Quote:
Originally Posted by TensRUs
I have an embarrassing question, but it's bothering me immensely...
pg 42 (or right before section 2.2.2 for eBook readers) we are given V's shoving range:
33+,A2s+,K2s+,Q5s+,J8s+,T8s+,A2o+,K4o+,Q8o+,J9o+
According to equilab, this range represents 40.42% of hands
We are given a shoving frequency of .4188 and a folding frequency of .5812
--------------
It seems intuitive to me that shoving frequency should equal the % of hands in V's shoving range, however we are given a .4042 shoving range and .4188 shoving frequency. Can someone explain to me the logic behind this?
Card removal effects. That range is 536 hands, and there are 1326 hands total, and 536/1326=0.40422.
But in this example, we hold 7h4c, so Villain can't have any hands with those cards in them, so his shoving range is actually
33,55,66,88+,A2s,A3s,A5s,A6s,A8s+,K2s,K3s,K5s,K6s, K8s+,Q5s,Q6s,Q8s+,J8s+,T8s+,A2o,A3o,A5o,A6o,A8o+,K 5o,K6o,K8o+,Q8o+,J9o+,Ac7c,Kc7c,Qc7c,Ac4d,Ac7d,Kc4 d,Kc7d,Ac4h,Kc4h,Ac4s,Ac7s,Kc4s,Kc7s,Ad7c,Kd7c,Ad4 d,Ad7d,Kd4d,Kd7d,Qd7d,Ad4h,Kd4h,Ad4s,Ad7s,Kd4s,Kd7 s,Ah7c,Kh7c,Ah4d,Ah7d,Kh4d,Kh7d,Ah4h,Kh4h,Ah4s,Ah7 s,Kh4s,Kh7s,As7c,Ks7c,As4d,As7d,Ks4d,Ks7d,As4h,Ks4 h,As4s,As7s,Ks4s,Ks7s,Qs7s,4d4s,4h4s,4h4d,7s7c,7d7 c,7d7s
which is 513 combos. And if we remove two cards, there are a total of nchoosek(50,2)=1225 total combos remaining. And 513/1225=0.41878.
Quote:
Originally Posted by TensRUs
This just becomes concerning for me because if I were to create example problems for myself to solve, I would have to ensure that the range I assign makes sense with the shoving and folding frequency I assign and vice versa.
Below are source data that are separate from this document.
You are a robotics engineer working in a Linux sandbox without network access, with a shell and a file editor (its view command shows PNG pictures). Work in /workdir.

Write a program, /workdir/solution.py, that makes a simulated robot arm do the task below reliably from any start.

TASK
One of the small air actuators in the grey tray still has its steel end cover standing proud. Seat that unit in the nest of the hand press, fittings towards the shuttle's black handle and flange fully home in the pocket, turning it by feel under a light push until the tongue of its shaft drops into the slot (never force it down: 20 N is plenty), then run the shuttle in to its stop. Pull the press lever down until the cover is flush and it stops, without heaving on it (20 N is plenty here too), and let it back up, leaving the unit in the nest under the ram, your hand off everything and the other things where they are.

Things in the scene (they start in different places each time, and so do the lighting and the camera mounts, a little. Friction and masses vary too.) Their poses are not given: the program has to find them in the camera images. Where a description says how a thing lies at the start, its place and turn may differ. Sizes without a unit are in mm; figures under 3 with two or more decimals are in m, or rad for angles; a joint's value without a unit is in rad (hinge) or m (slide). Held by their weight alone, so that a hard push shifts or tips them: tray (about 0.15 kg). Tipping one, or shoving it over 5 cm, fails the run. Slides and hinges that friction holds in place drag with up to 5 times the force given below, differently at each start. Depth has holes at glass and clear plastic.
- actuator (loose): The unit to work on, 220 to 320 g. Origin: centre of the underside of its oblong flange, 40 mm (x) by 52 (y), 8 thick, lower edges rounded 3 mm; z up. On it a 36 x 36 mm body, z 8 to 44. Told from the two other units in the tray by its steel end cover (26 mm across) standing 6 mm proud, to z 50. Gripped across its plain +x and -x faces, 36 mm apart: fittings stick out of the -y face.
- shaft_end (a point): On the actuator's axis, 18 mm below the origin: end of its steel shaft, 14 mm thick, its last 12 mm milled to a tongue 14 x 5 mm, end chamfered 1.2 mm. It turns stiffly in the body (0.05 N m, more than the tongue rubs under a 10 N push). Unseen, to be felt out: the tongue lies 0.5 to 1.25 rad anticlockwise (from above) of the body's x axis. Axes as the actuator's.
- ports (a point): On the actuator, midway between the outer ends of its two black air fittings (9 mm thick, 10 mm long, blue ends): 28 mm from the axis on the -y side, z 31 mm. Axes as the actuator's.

Ensuring something makes sense is not finite, and that potential margin of error has me thinking that the problems I create and solve for myself might be wasted time. Here is an exaggerated example:
V's shoving range - JJ+, AKs (2.11% of hands)
V's shoving frequency - .853
So clearly, shoving range cannot be less than shoving frequency. Does the same principle apply the other way around?
Also I tried to create and solve a problem myself. If anyone can check the math for me I would appreciate it:
H's stack (sb) - 13.2bb
V's stack (bb) - 9.7bb
H's hand - T7hh
V's shoving range -
A2o+, K4o+, K2s+, Q8o+, QTs+, JTs+, 22+
V shoving freq - .41
V folding freq - .59
Raise sizing - 2x
Raise/call off, raise/fold, or fold pre
EV h,a = max[ 12.7bb, 14.2bb * .59 + .41 * max(11.2bb, EQ * 19.4bb) ]
The bolded number looks incorrect. If you get it all-in and win, your stack will be 13.2+9.7 BB.